With a great amount of mentoring and advocacy in the Senator from Cicero, Octavian, the sole heir of Caesar and still a teenager, substantially grew his influence. At the end he betrayed Cicero and proscribed him on the death list, allegedly yielding to Mark Antony’s demand. Cicero’s head and hands were cut off and put on display in Rome to warn anyone who might oppose the new Triumvirate (Octavian, Mark Antony and Marcus Aemilius Lepidus). Not too long afterwards, Antony committed suicide after being defeated by Octavian who later became the Emperor Augustus.
Robert Harris ended the book with Tiro’s voice, thinking of Scipio’s dream of where dead statesmen dwell in on the Republic:
I gazed in every direction and all appeared wonderfully beautiful. There were stars which we never see from earth, and they were all larger than we have ever imagined. The starry spheres were much greater than the earth; indeed the earth itself seemed to me so small that I was scornful of our empire, which covers only a single point, as it were, upon its surface.
“If only you will look on high,” the old statesmen tells Scipio, “and contemplate this eternal home and resting place, you will no longer bother with the gossip of the common herd or put your trust in human reward for your exploits. Nor will any man’s reputation endure very long, for what men say dies with them and is blotted out with the forgetfulness of posterity.”
All that will remain of us is what is written down.
To finish the article here would not do Robert Harris, Cicero and Tiro any justice. It is during the years covered in Dictator that Cicero wrote his many books and articles. Tiro assembled Cicero’s large volume of correspondences and carefully made three copies to be kept for future generations. I do not know how many of those survived but certainly I am very earnest to find out and read Cicero’s own writings.
Here are some extracts from the book with brief annotations from me. A few are in Tiro’s words, many others are excerpts from the speeches that Cicero gave to the Senate or Roman public:
We none of us needs to be reminded of the frightful violence that gripped the city yesterday – violence which has at its core a shortage of that most basic of human needs, bread. Some of us believe it was an ill day when our citizens were granted a free dole of corn in the first place, for it is human nature that what starts as gratitude quickly becomes dependency and ends as entitlement.
Had I experienced nothing but an unruffled tranquility, I should have missed the incredible and well-nigh superhuman transports of delight which your kindness now permits me to enjoy.

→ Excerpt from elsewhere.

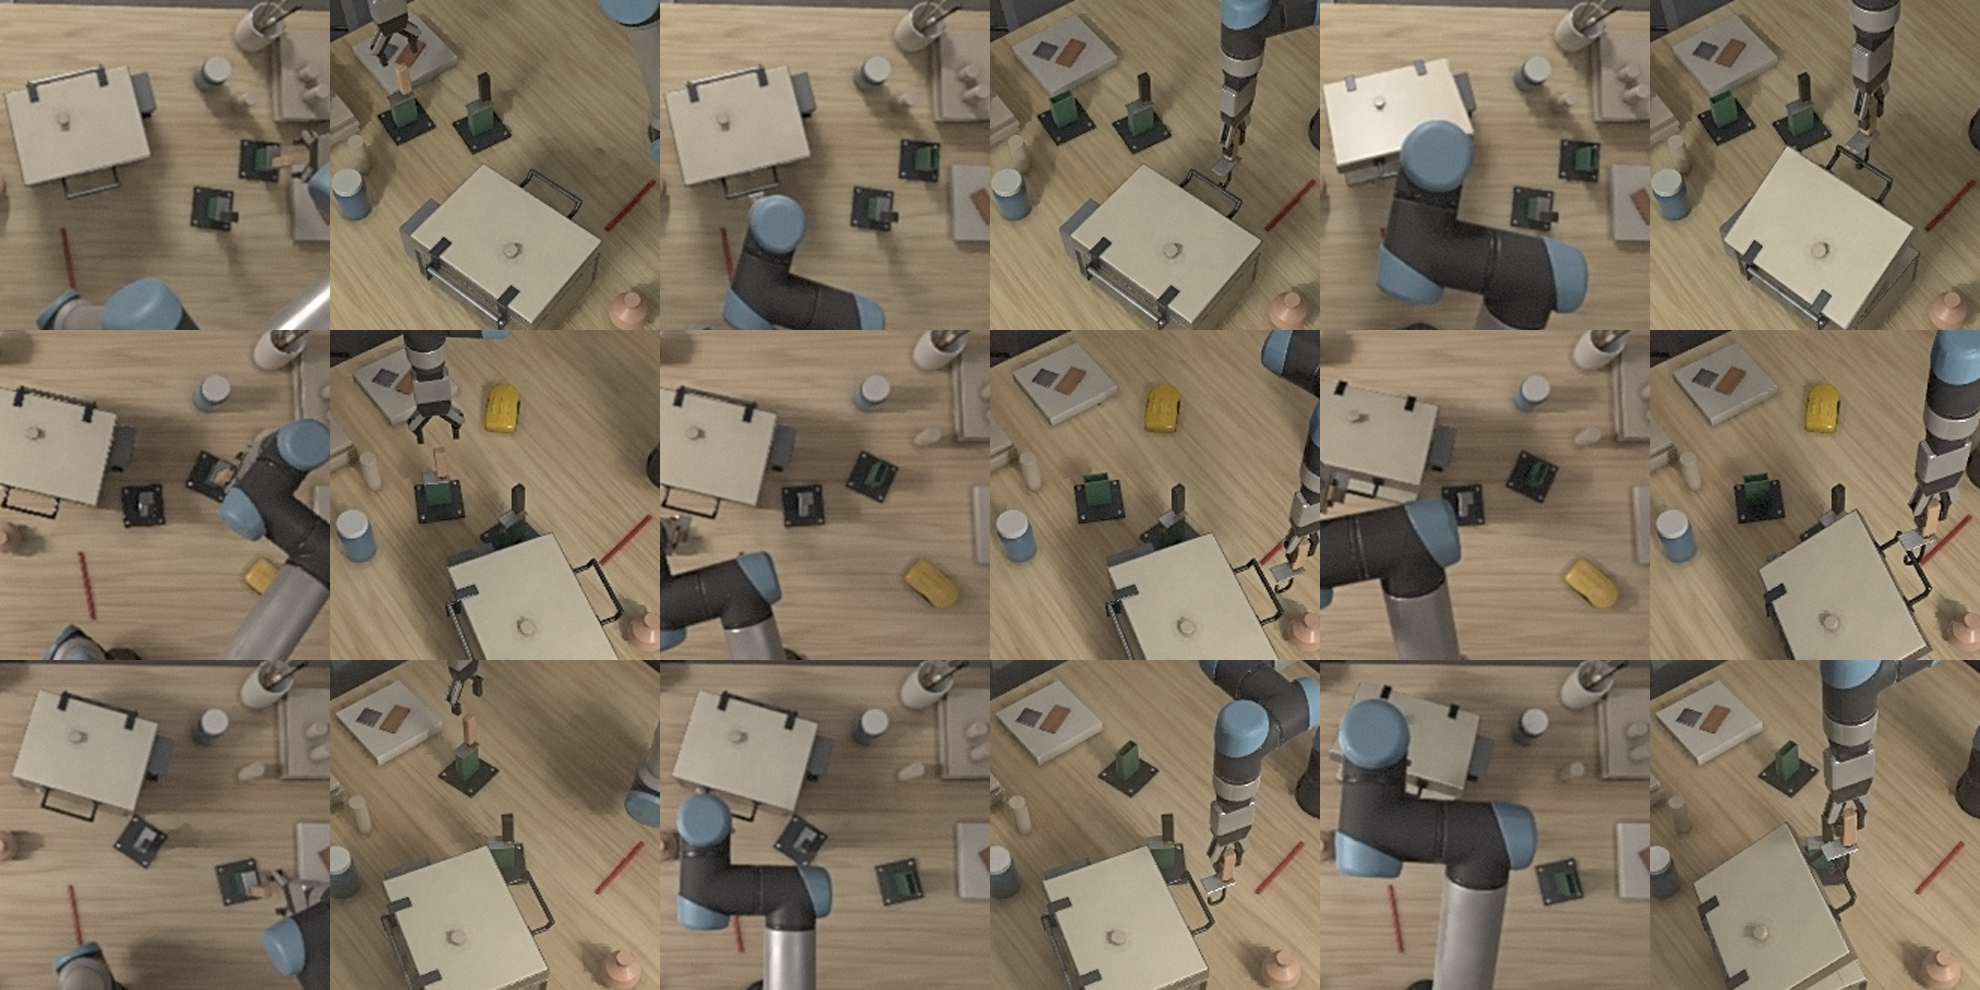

Partially thanking Pompey for ensuring his return to Rome, Cicero flattered Pompey to the public: Here is a man who has had, has, and will have, no rival in virtue, sagacity and renown. He gave to me all that he had given to the republic, what no other has ever given to a private friend – safety, security, dignity. To him, fellow citizens, I owe a debt such as it is scarce lawful for one human being to owe to another. Tiro noted that Pompey’s beam of pleasure was as wide and warm as the sun.
On that occasion Pompey had pretended to be out to avoid seeing Cicero. The memory of his cowardice still rankled with me, but Cicero refused to dwell on it: “If I do, I shall become bitter, and a man who is bitter hurts no one but himself. We must look to the future.”
He (Cicero) seemed once again to hold all the threads of life in his hands, just as he had in his prime.
The arguments Cicero put forth in defending Rufus that shamed Clodia such that she resigned from the Roman public life forever: I am now forgetting, Clodia, the wrongs you have done me; I am putting aside the memory of what I have suffered; I pass over your cruel actions towards my family during my absence; but I ask you this: if a woman without a husband open her house to all men’s desires, and publicly leads the life of a courtesan; if she is in the habit of attending dinner parties with men who are perfect strangers; if she does this in Rome, in her park outside the city walls, and amid all those crowds on the Bay of Naples, if her embraces and caresses, her beach parties, her water parties, her dinner parties, proclaim her to be not only a courtesan, but also a shameless and wanton courtesan – if she does all that and a young man should be discovered consorting with this woman, should he be considered the corrupter or the corrupted, the seducer or the seduced? This whole charge arises from a hostile, infamous, merciless, crime-stained, lust-stained house. An unstable and angry wanton of a woman has forged this accusation. Gentlemen of the jury: do not allow Marcus Caelius Rufus to be sacrificed to her lust. If you restore Rufus in safety to me, to his family, to the state, you will find in him one pledged, devoted and bound to you and to your children; and it is you above all, gentlemen, who will reap the rich and lasting fruits of all his exertions and labours.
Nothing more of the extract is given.